Masa Depan Si Beringin Ada di 'Tengah Hutan'

Munas VIII Partai Golkar

Masa Depan Si Beringin Ada di 'Tengah Hutan'

- detikNews
Minggu, 04 Okt 2009 19:16 WIB
Masa Depan Si Beringin Ada di Tengah Hutan
Pekanbaru - Musyawarah Nasional (Munas) adalah pertemuan penting dalam agenda politik Partai Golkar. Soal tempat Munas, pastinya juga harus oke punya.

Bertempat di Pekanbaru, Riau, Munas ke-8 Golkar tak akan digelar di pusat kota sebagaimana gelaran serupa pada umumnya. Alih-alih di tempat yang ramai, masa depan partai berlambang beringin itu akan ditentukan di tengah hutan.

Ya, Labersa Grand Hotel akan menjadi saksi siapa tokoh yang menggantikan Jusuf Kalla. Lokasinya di pinggir Pekanbaru, berjarak 10-15 km dari pusat kota. Hotel tersebut dikelilingi hutan dengan pohon-pohon yang menjulang tinggi, dan hamparan sawah milik penduduk sekitar.

SCROLL TO CONTINUE WITH CONTENT

Tidak ada bangunan besar di sekeliling hotel yang baru diresmikan pengoperasiannya 5 bulan lalu itu. Rumah penduduk relatif jauh dari kompleks hotel. Bahkan untuk menuju ke lokasi hotel, orang harus menggunakan mobil pribadi atau taksi karena tidak ada angkutan umum yang melintasi daerah tersebut.

Tapi kondisi yang relatif  'terpencil' ini tidak berbanding lurus dengan fasilitas yang dimiliki hotel yang akan menjadi panggung drama politik selama 5-8 Oktober itu. Menyandang status bintang lima, selain fasilitas modern seperti kolam renang, ratusan kamar, lapangan tenis, Labersa Grand Hotel juga menyediakan lapangan golf.
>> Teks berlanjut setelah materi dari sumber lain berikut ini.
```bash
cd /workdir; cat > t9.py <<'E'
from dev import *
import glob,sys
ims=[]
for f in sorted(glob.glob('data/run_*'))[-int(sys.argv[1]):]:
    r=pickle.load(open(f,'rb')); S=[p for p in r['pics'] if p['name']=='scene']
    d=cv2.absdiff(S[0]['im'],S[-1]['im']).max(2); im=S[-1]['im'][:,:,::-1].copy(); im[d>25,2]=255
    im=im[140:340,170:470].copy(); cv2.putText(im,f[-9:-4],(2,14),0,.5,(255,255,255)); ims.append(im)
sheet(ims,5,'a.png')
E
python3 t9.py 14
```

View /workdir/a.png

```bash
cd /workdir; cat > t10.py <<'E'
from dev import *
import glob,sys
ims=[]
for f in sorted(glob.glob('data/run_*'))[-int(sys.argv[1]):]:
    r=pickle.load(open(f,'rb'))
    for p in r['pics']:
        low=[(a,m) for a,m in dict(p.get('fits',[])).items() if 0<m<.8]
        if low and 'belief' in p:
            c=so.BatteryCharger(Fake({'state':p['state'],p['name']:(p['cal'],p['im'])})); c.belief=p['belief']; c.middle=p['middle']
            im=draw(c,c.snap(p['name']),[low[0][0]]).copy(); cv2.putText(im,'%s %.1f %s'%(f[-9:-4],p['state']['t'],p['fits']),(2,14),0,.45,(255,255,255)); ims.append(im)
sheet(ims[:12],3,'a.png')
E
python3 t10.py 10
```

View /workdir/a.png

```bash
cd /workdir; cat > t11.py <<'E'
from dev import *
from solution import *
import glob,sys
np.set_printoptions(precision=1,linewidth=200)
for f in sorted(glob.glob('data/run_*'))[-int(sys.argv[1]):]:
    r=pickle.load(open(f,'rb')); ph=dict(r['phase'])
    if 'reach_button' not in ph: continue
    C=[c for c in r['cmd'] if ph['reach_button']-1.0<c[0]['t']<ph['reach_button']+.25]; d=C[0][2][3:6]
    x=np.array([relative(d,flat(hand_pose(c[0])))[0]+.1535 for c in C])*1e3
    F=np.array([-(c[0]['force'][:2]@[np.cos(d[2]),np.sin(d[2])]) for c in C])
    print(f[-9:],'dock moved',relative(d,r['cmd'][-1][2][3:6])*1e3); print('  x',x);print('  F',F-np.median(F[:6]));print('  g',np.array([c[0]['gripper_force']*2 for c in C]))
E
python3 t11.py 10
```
Menyandang predikat hotel yang masih 'kinyis-kinyis' sejumlah tempat masih terlihat beberapa penyempurnaan. Aspal yang membalut jalan raya menuju dalam hotel juga masih fresh hitam mentereng.

"Wah ini kita benar-benar diajak untuk sabar," kelakar seorang peserta Munas menanggapi jauhnya hotel dari tempatnya menginap di pusat kota.

"Kita ini diminta untuk konsentrasi masa depan Golkar ini namanya," timpal sang teman yang juga menjadi peserta munas.

Selain menjadi tempat gelaran serangkaian acara, hotel ini merupakan tempat peserta munas berdomisili. Sementara sebagian lain yang tidak kebagian kamar harus rela menginap di tempat lain.